El Evangelio no nos da el nombre de esta mujer, solo su diagnóstico: padecía hemorragias desde hacía doce años.
Su enfermedad era crónica, y la mujer era conocida como “la hemorroísa”. En tiempos de Jesús, la enfermedad era
considerada como un castigo del cielo: el enfermo era alguien que había sido abandonado por Dios. Esta mujer estaba
profundamente enferma: con su cuerpo sangrante, perdía vida y vigor. Y no solo estaba enfermo su cuerpo, sino también
su espíritu, ya que a causa de los flujos de sangre era considerada impura. La ley de Moisés era clara al respecto: la mujer
que padezca flujos de sangre permanecerá impura mientras duren sus hemorragias. ¿Qué significaba estar impura? Nadie
se le podía acercar ni tocar su cuerpo, no podía entrar al templo ni a la sinagoga para la oración, y todos la discriminaban
pensando: “Algo habrá hecho esta mujer para padecer tanta impureza...”. Humillada y enferma, sin curación y sin
esperanzas...
¡Cuánto sufrimiento y cuánto cansancio! Había hecho todo lo posible por curarse, cuántos médicos visitados, todos sus
bienes gastados a fin de recuperar su salud y su dignidad... ¡Y nada había resultado! Vivía una vida de soledad,
desconsuelo y desesperanza, pero un día oyó hablar de Jesús, de su bondad, de su mirada misericordiosa hacia todos los
marginados, de cómo había curado a tantos enfermos y cuánto amaba a los que el mundo consideraba impuros o “fuera de
la ley”. La esperanza comenzó a renacer en su corazón.

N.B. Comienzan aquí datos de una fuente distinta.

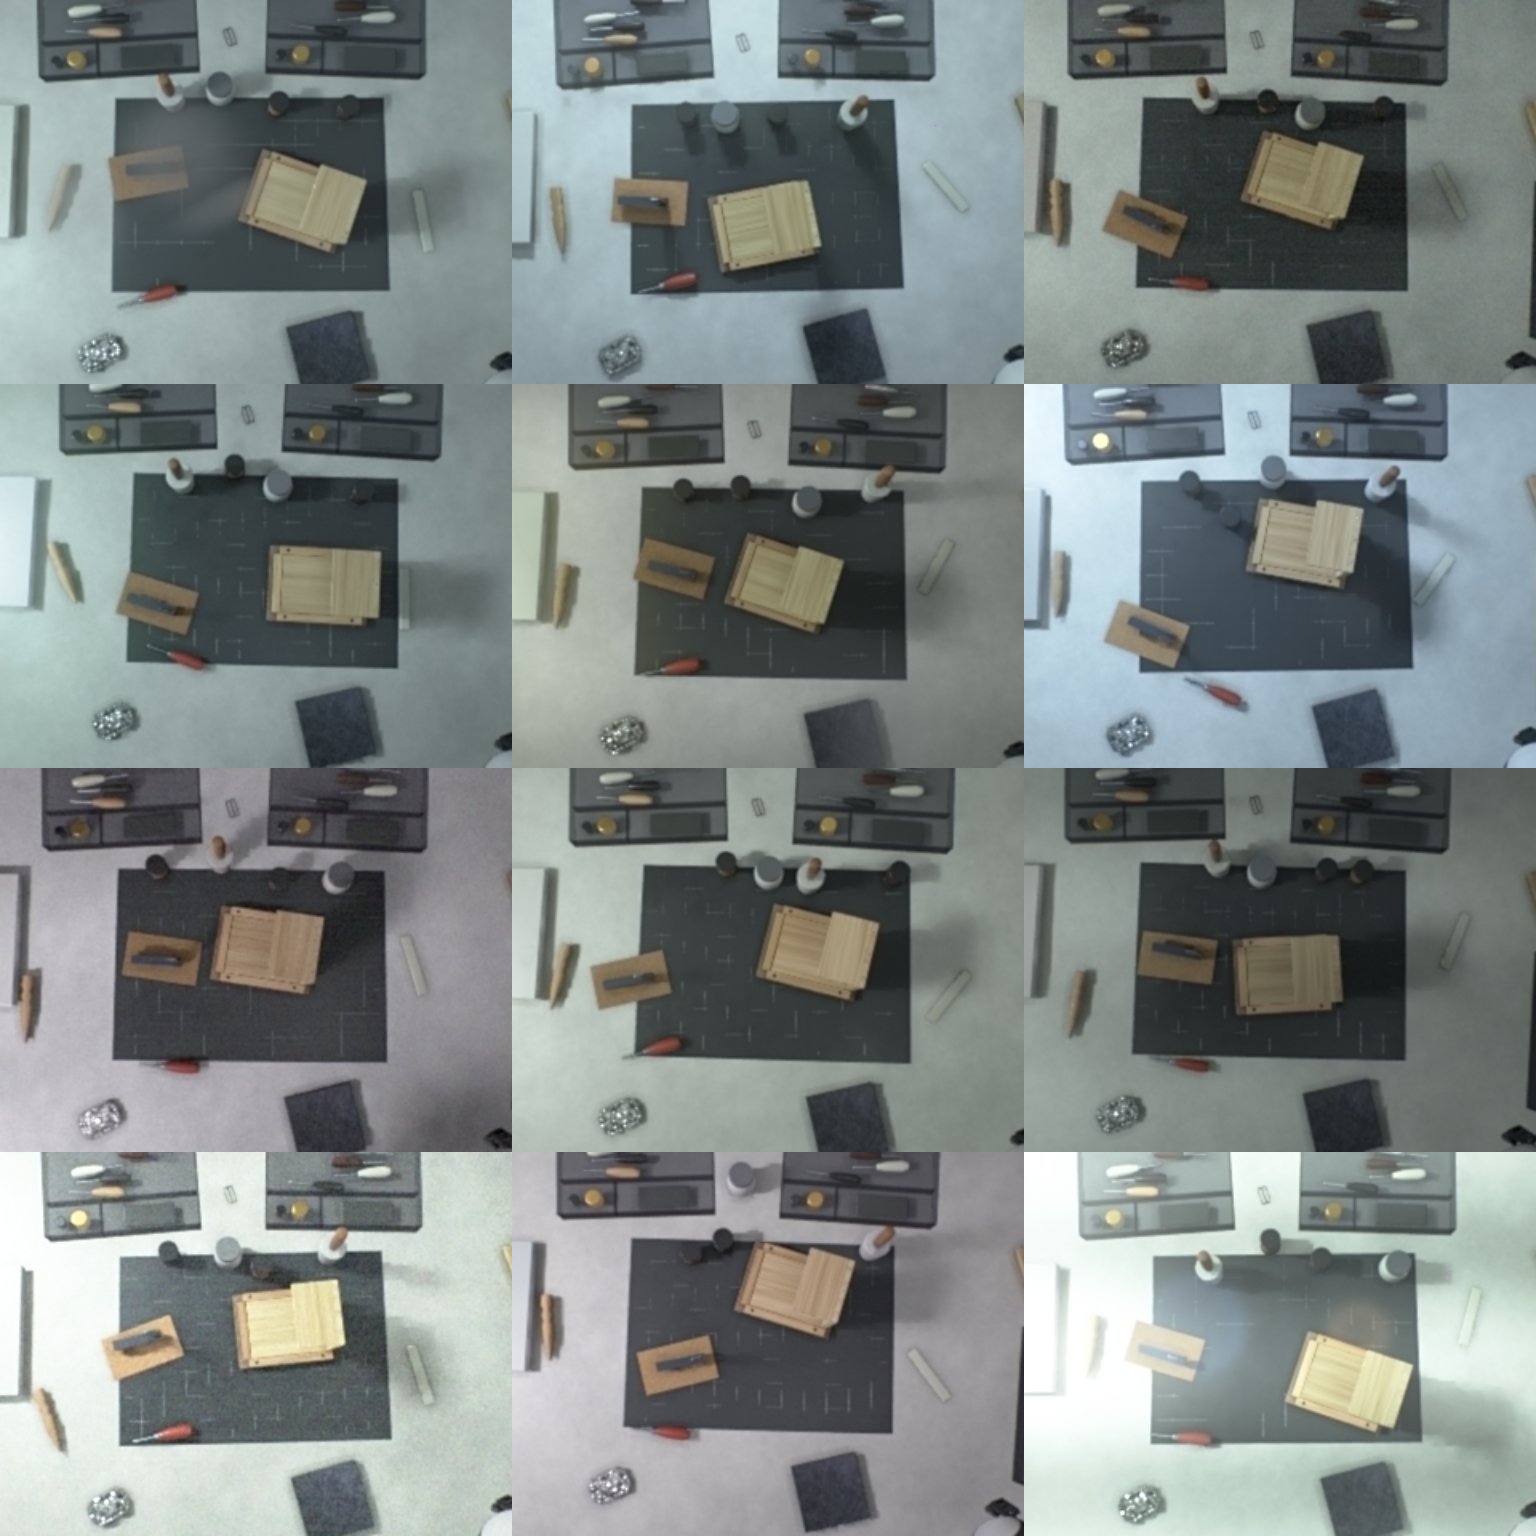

Se acercó despacio, pero segura, sin que nadie se diera cuenta, y escondida entre la multitud que apretaba a Jesús por
todos lados, silenciosamente, tocó su manto. Jesús se dio cuenta enseguida de que alguien lo había tocado. Sintió la
fuerza que había salido de él y la enorme fe de aquella mujer. Quiso conocer a esa persona y tener un encuentro personal
con ella. ¡Quería revelarle el secreto de su fe! “¿Quién tocó mi manto?”. Parecía que no estaba dispuesto a moverse hasta
no conocer la verdad. La mujer temblaba de miedo y pensaba: “¿Cómo me atreví? ¿Y si alguien me reconoce y me delata?
¡Tocar a Jesús! ¡Contaminarlo con mi impureza!”. Sin embargo también ella había sentido que una fuerza extraordinaria
había recorrido todo su cuerpo y la había curado de su mal. La mirada de Jesús le dio una profunda confianza en sí misma.

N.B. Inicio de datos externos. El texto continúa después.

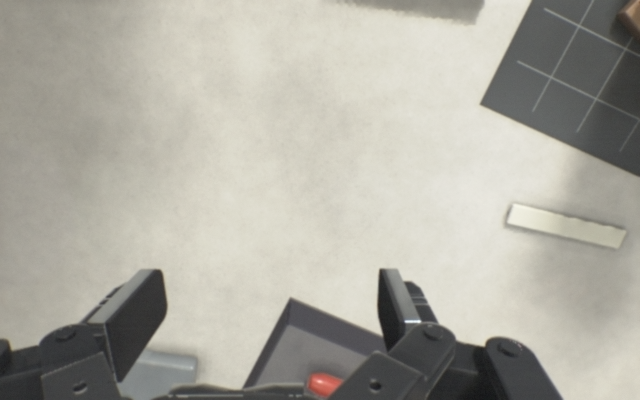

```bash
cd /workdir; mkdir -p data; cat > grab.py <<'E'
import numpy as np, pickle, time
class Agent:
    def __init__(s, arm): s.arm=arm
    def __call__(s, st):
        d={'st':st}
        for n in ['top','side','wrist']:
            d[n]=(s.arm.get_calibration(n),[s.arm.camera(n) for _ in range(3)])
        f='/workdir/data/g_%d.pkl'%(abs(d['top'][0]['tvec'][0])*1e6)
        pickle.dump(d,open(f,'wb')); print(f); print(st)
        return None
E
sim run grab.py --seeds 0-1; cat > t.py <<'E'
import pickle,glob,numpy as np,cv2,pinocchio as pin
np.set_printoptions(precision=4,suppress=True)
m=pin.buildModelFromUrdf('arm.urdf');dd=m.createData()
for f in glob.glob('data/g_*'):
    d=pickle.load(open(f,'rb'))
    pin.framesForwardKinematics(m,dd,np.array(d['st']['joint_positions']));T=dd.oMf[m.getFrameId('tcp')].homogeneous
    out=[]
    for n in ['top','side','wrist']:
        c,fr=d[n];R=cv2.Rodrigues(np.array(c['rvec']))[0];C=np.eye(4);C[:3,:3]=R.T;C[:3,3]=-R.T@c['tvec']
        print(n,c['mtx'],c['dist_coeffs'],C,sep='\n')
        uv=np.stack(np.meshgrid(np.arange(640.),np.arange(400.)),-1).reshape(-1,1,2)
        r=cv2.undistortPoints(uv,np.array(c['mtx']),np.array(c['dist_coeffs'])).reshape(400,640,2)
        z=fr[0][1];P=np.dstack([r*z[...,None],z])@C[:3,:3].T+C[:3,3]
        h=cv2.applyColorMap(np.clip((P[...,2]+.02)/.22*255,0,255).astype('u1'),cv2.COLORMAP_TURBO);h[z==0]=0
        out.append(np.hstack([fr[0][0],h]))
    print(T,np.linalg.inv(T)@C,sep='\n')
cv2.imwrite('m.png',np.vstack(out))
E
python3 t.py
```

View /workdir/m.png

Salió de entre la multitud para abrazarse a sus pies y contarle toda la verdad: “¡Yo fui! Hace doce años que estoy enferma,
sangro sin parar, la vida se me escapa ¡Y yo quiero vivir! Todos me echan, nadie puede curarme, hasta Dios se alejó de mí.

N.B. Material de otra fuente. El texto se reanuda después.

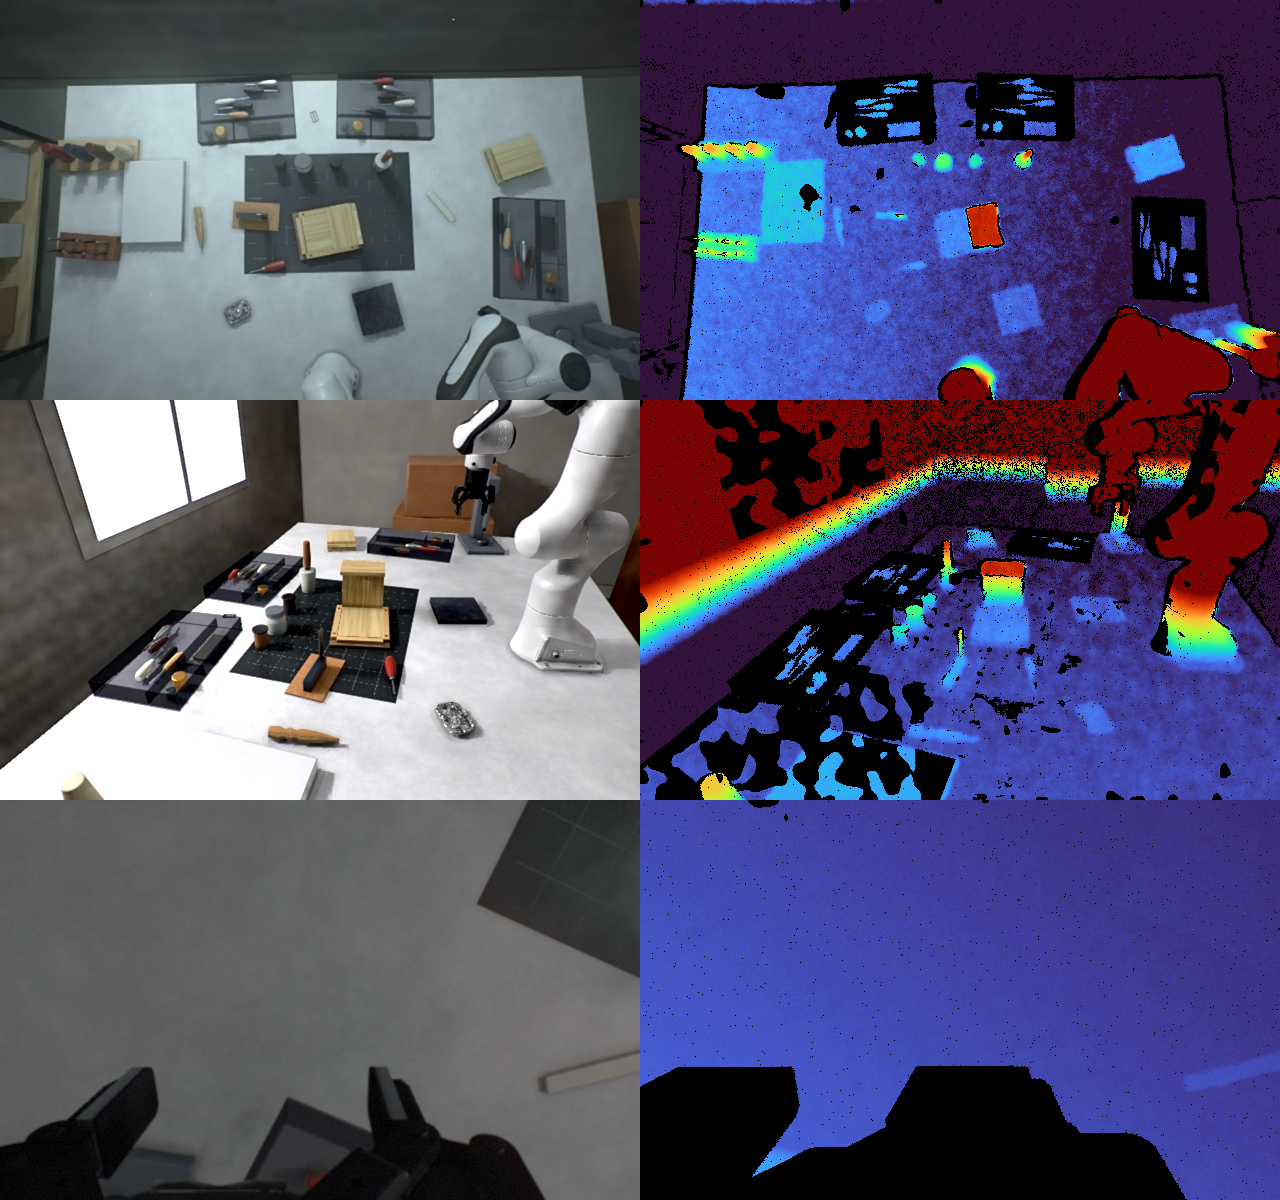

Pero yo escuché hablar de vos, Jesús, y algo muy dentro de mí me dijo que si me acercaba... si tan solo podía tocar tu
manto quedaría curada. ¡Solo vos, Jesús, podés curarme y devolverme la vida que se me va con estas hemorragias!”.
Jesús la escuchaba emocionado y conmovido. ¡Qué fe tan grande la de esta mujer!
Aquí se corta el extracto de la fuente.